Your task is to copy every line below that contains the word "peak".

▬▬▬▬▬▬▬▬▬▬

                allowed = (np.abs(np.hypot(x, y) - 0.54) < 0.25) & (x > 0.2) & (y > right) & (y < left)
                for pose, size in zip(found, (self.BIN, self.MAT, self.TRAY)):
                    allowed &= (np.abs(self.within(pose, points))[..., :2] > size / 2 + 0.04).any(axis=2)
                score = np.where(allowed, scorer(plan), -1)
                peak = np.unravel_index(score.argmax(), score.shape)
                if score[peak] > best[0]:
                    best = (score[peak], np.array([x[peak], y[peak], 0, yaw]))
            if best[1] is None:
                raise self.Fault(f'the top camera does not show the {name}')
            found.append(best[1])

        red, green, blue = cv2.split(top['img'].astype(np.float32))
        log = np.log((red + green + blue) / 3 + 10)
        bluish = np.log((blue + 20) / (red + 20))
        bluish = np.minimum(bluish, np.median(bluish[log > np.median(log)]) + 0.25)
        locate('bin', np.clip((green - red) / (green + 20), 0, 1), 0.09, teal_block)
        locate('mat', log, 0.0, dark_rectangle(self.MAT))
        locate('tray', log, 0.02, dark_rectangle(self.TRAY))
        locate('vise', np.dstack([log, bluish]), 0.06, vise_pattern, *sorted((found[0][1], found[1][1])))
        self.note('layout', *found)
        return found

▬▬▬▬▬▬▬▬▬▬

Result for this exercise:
                peak = np.unravel_index(score.argmax(), score.shape)
                if score[peak] > best[0]:
                    best = (score[peak], np.array([x[peak], y[peak], 0, yaw]))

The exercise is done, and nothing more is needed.